Because the taxes are assessed at the producer level, they tend to be treated as part of the base price and are marked up further by wholesalers and retailers. The Beer Institute calculates that this effect will cause the price of a six-pack of beer to rise 22 cents when the tax increase is only 16 cents.

Wine industry representatives said they feel particularly victimized because the budget package switches from the traditional method of taxing wine by the gallon to taxing it by the bottle.

"We have never been taxed by the bottle before," said John De Luca, president of the Wine Institute, a trade association of California wineries. He charged that it "was done to obscure the size of the increase" which he put at 647 percent from the current 3 cents a bottle to 25 cents.

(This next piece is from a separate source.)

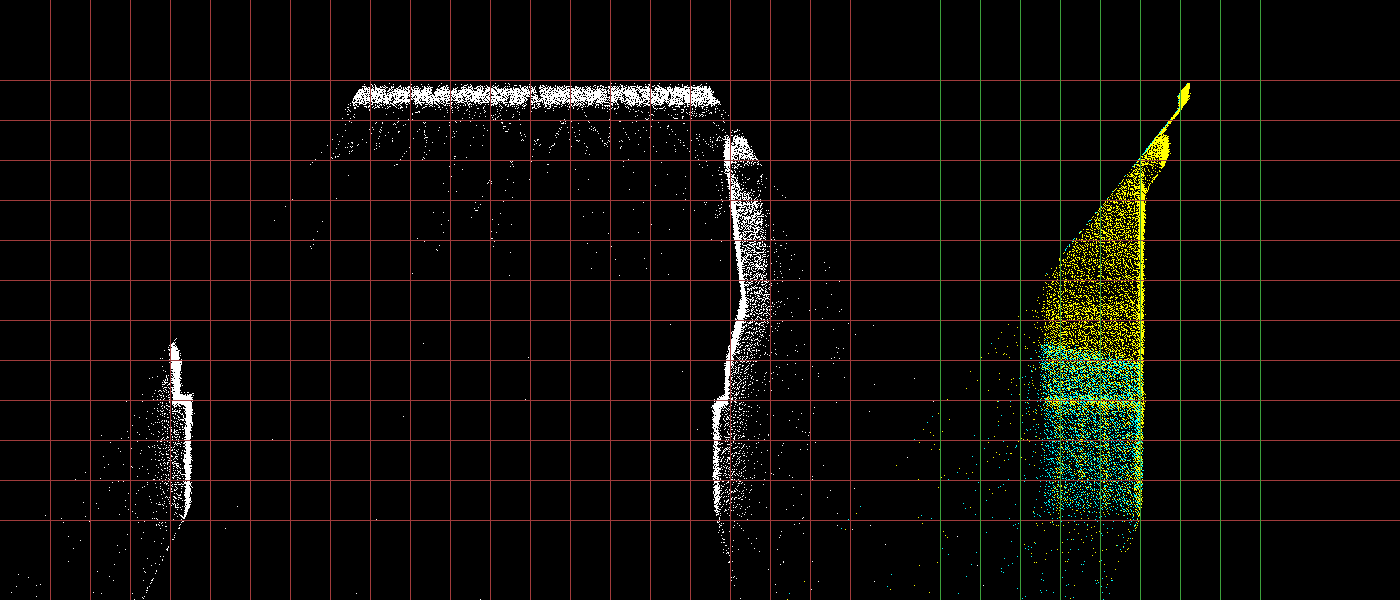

De Luca said that the tax would add 50 cents to the current $2.89 average retail price of the 750-milliliter bottle cited by the negotiators. But he said most of his members' volume is in larger containers, whose prices would jump more sharply. A three-liter bottle currently retailing for $5.99 would jump to $8, he said.

The impact of the gasoline tax increase would vary greatly with the amount of driving a taxpayer does and what kind of mileage his or her car gets.

For instance, the motorist who drives 15,000 miles a year in a car that gets 25 miles per gallon would pay an extra $72 a year when the 12-cent increase is fully implemented. Driving 40,000 miles in a 12 miles-per-gallon car, however, would cost $400 extra annually.

A pack-a-day smoker would not be hurt too badly. His or her year's supply of 365 packs would cost $29.20 more under the plan.

The package had accountants and tax lawyers poring over its provisions in search of ways to minimize its impact. However, most said the pickings seemed slim.

Carl W. Duyck of Price Waterhouse in the District noted that the restriction on deductions apparently will not become effective until next year, creating added incentive to accelerate deductions. Where possible, he suggested deductible items that can be paid this year or next year should be taken this year -- assuming the package becomes law, which is not a certainty.

William G. Brennan, an accountant with Ernst & Young in Washington, said the plan would create "more incentive than in the past for determining what are my expenses and getting them paid." It's only a proposal, he added, but "it's not going to be good news no matter how you cut it."

Duyck also expressed concern about charities. Since adjusted gross income is difficult to predict for many people, he worried that they may become less willing to make large gifts if they are not able to calculate the value of their write-offs precisely.